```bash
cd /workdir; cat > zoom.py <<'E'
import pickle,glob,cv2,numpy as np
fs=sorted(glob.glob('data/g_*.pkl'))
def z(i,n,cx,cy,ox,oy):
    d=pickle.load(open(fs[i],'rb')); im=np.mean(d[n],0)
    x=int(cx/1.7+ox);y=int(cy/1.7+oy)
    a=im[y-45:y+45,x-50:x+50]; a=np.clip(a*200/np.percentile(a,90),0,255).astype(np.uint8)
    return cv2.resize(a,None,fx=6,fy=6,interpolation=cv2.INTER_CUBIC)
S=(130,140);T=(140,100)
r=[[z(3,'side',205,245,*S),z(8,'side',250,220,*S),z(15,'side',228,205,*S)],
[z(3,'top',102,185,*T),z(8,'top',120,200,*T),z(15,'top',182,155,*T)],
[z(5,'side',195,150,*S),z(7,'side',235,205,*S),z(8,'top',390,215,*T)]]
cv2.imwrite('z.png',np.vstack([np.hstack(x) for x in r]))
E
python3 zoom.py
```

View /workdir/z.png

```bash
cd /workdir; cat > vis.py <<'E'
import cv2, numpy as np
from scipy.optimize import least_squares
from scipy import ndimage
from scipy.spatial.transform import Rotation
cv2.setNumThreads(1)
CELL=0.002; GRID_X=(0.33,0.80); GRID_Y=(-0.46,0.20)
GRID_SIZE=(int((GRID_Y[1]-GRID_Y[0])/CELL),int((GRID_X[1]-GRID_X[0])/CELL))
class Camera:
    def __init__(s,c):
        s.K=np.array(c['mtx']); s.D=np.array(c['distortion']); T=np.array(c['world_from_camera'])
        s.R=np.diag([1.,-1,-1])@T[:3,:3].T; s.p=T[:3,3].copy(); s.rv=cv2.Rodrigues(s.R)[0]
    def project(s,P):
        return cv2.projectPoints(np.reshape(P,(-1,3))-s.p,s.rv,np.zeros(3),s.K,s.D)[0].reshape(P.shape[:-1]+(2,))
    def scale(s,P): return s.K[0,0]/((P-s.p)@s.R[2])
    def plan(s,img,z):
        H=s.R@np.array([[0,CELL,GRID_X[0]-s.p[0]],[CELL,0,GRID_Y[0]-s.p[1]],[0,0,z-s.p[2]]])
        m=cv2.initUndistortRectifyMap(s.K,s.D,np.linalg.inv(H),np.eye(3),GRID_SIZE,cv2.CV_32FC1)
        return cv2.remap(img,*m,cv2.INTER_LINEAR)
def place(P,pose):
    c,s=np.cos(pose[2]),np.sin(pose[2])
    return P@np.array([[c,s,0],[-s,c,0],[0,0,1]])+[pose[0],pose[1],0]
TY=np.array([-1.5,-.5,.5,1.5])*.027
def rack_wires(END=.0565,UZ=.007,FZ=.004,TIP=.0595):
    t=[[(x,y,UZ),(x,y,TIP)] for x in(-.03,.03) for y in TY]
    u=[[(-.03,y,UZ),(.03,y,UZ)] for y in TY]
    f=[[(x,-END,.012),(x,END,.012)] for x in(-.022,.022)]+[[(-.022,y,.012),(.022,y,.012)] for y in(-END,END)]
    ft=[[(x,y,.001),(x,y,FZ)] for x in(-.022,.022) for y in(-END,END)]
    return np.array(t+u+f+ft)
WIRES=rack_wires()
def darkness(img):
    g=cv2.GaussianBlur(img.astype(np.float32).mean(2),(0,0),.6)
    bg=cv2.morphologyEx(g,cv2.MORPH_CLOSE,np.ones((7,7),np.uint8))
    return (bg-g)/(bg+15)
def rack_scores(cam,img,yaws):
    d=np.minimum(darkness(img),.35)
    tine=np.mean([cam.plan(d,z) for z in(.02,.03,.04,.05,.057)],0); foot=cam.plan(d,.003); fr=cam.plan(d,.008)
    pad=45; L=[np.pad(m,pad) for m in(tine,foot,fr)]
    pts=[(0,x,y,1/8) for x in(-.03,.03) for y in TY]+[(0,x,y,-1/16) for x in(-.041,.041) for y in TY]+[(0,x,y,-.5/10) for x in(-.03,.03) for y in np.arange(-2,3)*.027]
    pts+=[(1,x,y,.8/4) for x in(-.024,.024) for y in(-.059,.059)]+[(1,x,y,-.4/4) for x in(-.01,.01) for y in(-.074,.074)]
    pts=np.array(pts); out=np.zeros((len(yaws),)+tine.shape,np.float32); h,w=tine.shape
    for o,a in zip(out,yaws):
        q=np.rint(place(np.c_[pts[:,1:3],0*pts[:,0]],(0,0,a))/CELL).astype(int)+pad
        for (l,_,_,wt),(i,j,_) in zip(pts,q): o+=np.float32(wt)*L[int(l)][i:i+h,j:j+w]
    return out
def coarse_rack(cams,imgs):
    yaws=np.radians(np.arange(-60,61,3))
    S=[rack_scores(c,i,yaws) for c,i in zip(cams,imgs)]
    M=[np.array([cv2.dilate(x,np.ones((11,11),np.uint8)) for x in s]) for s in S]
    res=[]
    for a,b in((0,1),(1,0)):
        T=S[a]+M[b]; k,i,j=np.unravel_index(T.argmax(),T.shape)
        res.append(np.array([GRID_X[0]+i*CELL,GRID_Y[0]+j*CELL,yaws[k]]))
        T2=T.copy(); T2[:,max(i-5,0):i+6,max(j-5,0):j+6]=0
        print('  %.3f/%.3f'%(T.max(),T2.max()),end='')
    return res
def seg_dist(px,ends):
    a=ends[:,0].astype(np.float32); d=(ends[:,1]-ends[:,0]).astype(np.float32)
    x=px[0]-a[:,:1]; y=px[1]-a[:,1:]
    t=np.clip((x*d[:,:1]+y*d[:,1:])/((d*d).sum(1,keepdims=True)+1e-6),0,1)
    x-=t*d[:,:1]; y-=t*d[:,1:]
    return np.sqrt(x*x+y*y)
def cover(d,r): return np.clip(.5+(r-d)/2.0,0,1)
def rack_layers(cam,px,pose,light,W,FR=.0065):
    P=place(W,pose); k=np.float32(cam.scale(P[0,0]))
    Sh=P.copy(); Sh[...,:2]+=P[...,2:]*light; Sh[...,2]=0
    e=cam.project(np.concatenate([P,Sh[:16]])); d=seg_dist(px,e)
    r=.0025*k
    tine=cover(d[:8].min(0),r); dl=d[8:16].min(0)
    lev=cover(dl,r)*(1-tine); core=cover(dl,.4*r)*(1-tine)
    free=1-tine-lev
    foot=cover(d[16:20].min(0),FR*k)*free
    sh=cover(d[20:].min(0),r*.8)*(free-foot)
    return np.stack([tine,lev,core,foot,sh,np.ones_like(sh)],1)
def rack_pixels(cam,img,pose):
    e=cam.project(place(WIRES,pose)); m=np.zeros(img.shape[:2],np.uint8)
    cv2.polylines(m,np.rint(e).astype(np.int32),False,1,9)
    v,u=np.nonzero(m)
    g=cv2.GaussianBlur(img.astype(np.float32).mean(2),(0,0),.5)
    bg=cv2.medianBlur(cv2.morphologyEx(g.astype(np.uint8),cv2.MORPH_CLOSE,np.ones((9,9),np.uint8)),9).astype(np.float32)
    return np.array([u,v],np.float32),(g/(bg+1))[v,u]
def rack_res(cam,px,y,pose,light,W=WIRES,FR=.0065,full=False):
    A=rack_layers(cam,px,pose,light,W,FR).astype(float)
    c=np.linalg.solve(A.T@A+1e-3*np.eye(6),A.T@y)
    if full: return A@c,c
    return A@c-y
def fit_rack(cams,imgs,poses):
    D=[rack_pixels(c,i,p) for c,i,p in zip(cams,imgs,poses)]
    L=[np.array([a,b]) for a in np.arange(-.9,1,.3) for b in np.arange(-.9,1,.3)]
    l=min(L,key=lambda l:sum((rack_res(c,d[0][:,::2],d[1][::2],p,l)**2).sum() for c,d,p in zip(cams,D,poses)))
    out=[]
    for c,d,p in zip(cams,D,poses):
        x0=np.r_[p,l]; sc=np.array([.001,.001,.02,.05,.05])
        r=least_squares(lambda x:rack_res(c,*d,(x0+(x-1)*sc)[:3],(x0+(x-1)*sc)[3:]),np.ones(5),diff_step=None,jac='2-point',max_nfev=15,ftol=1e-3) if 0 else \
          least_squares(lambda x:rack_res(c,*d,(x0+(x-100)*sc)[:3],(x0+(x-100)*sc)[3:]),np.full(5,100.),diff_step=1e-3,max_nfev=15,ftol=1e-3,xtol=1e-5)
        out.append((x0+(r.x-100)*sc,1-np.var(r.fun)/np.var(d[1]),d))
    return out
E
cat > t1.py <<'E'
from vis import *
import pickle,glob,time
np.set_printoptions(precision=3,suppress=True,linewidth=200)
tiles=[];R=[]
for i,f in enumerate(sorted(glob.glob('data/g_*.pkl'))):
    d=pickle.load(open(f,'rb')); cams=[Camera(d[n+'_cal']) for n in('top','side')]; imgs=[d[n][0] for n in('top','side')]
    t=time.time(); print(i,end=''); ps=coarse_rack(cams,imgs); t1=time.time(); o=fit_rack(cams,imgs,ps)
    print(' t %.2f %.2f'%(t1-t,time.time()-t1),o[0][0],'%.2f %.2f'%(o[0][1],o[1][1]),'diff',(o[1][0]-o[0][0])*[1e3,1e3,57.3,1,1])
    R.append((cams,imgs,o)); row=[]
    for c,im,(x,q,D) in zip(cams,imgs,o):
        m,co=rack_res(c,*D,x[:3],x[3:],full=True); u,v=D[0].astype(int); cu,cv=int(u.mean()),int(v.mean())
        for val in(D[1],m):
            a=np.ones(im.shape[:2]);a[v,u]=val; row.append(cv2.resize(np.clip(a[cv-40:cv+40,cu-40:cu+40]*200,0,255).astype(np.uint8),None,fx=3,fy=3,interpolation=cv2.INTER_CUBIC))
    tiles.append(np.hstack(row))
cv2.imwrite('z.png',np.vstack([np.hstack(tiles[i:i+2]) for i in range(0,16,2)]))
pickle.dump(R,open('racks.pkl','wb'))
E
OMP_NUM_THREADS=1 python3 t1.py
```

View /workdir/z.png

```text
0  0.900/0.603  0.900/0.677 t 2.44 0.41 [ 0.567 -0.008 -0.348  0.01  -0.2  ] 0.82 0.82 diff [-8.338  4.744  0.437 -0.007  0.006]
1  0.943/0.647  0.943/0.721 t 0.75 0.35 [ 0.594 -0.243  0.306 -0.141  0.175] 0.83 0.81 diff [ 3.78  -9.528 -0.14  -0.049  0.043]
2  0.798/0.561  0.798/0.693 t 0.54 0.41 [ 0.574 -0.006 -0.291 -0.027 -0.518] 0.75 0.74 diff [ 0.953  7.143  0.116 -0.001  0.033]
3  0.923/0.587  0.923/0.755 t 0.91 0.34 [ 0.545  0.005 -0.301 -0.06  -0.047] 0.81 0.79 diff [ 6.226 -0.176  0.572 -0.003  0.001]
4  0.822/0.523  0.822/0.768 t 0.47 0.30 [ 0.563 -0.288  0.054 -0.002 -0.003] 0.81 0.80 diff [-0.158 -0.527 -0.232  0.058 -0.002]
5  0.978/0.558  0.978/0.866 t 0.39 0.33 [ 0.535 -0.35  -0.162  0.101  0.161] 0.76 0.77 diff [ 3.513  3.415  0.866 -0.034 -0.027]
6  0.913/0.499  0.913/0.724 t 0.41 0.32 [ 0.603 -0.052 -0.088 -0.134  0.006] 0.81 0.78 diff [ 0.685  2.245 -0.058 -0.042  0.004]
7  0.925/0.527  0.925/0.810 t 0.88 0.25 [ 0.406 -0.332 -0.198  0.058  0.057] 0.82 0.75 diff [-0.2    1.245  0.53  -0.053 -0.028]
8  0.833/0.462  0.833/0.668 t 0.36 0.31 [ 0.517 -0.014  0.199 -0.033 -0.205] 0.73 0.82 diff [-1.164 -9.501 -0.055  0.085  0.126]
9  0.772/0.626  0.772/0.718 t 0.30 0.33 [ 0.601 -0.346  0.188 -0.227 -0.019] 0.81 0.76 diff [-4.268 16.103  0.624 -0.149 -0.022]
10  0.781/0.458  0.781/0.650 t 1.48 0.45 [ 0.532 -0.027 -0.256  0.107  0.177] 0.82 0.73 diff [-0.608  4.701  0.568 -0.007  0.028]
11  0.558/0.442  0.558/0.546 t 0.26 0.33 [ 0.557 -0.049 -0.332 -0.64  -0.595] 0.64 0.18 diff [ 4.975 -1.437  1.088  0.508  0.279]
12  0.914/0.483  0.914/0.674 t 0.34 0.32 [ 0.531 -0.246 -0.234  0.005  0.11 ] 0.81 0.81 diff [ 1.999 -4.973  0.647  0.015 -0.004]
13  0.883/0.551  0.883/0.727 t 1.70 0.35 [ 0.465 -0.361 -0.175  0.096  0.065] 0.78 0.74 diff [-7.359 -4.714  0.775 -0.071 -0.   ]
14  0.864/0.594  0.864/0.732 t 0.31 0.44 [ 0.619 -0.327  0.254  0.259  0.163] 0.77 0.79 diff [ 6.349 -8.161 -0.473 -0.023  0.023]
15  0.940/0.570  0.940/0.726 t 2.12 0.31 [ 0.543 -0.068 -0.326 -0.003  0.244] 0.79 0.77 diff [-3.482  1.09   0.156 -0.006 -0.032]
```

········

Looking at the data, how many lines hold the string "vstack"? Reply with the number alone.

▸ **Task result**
2